Edgemond James, who serves as Chief Financial Officer and Treasurer of United Therapeutics (NASDAQ: UTHR), sold 8,494 shares of the company’s common stock on April 9, 2026. The block of shares was sold across several transactions, with per-share prices ranging from $574.868 to $582.3023, producing total gross proceeds of approximately $5.77 million.
On the same trading day, James exercised stock options covering 10,000 shares at an exercise price of $135.42, an exercise that required $1,354,199 in total. Following the combination of the sales and the option exercise, James directly owns 18,876 shares of United Therapeutics.
The timing of the sales coincided with United Therapeutics shares trading near a 52-week peak of $607.89, after the stock had appreciated roughly 105% over the prior 12 months. United Therapeutics is currently valued at $25.03 billion. According to InvestingPro analysis cited with the company’s valuation data, United Therapeutics appears overvalued on the platform’s metrics; InvestingPro also notes 14 additional InvestingPro Tips and detailed valuation metrics on its Most Overvalued stocks listing.
Investor focus on United Therapeutics has intensified for a number of reasons beyond insider activity. Raymond James initiated coverage with an Outperform rating and set a $700 price target, pointing to the potential for Tyvaso to achieve more than $5 billion in peak sales in idiopathic pulmonary fibrosis. Additional analyst moves followed recent clinical developments related to Tyvaso and trial results.
H.C. Wainwright raised its price target to $660, citing strong data from the TETON-1 trial for Tyvaso and the implications for expansion into idiopathic pulmonary fibrosis. BofA Securities increased its target to $626 while maintaining a Neutral rating, referencing positive Phase 3 trial results for Tyvaso. Jefferies boosted its target to $733, stating that the successful TETON-1 study improved the probability of success for the pulmonary fibrosis indications.

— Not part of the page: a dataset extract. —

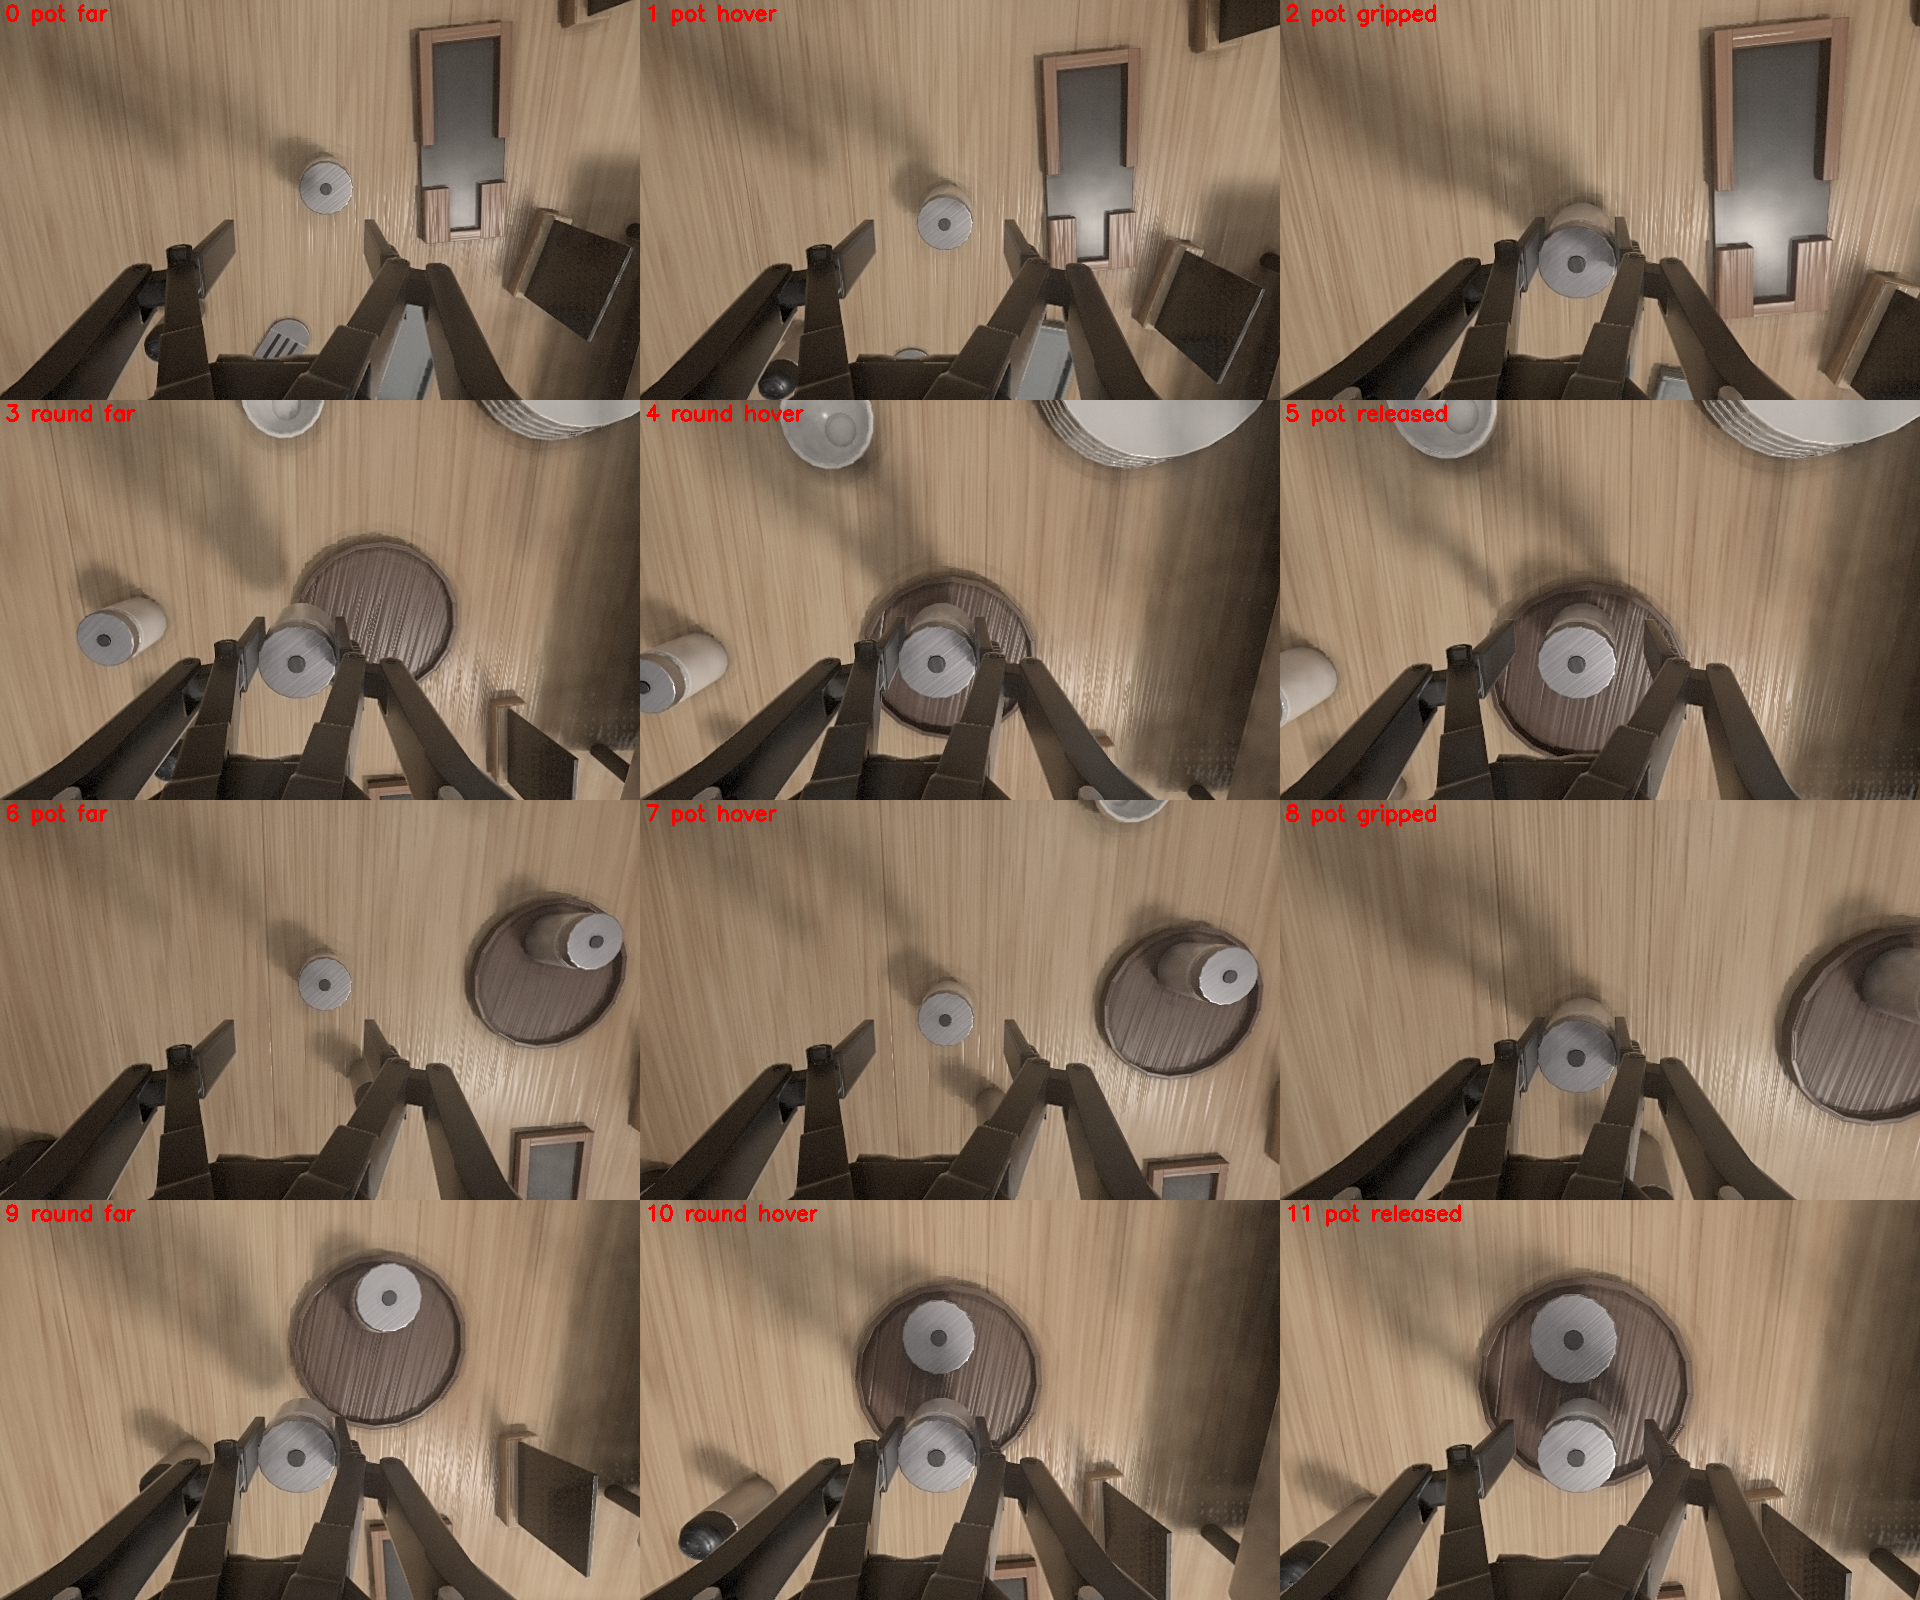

Regulatory progress has also drawn attention. The U.S. Food and Drug Administration granted Regenerative Medicine Advanced Therapy, or RMAT, designation to miroliverELAP, an investigational liver assist device developed by Miromatrix Medical Inc., a subsidiary of United Therapeutics. The RMAT designation is noted in coverage as an indicator of regulatory recognition for the device’s potential.
Summary
United Therapeutics’ CFO sold 8,494 shares on April 9, 2026, realizing $5.77 million at prices between $574.868 and $582.3023, and exercised 10,000 options at $135.42 on the same day. Post-transactions, his direct holdings total 18,876 shares. The trades occurred while the stock traded close to its 52-week high of $607.89 after a 105% annual gain. The company is valued at $25.03 billion and appears overvalued per InvestingPro; multiple analysts have raised price targets amid strong Tyvaso trial data and an RMAT designation for a subsidiary device.
Key points
- Insider activity: CFO Edgemond James sold 8,494 shares for $5.77 million and exercised 10,000 options at $135.42 on April 9, 2026.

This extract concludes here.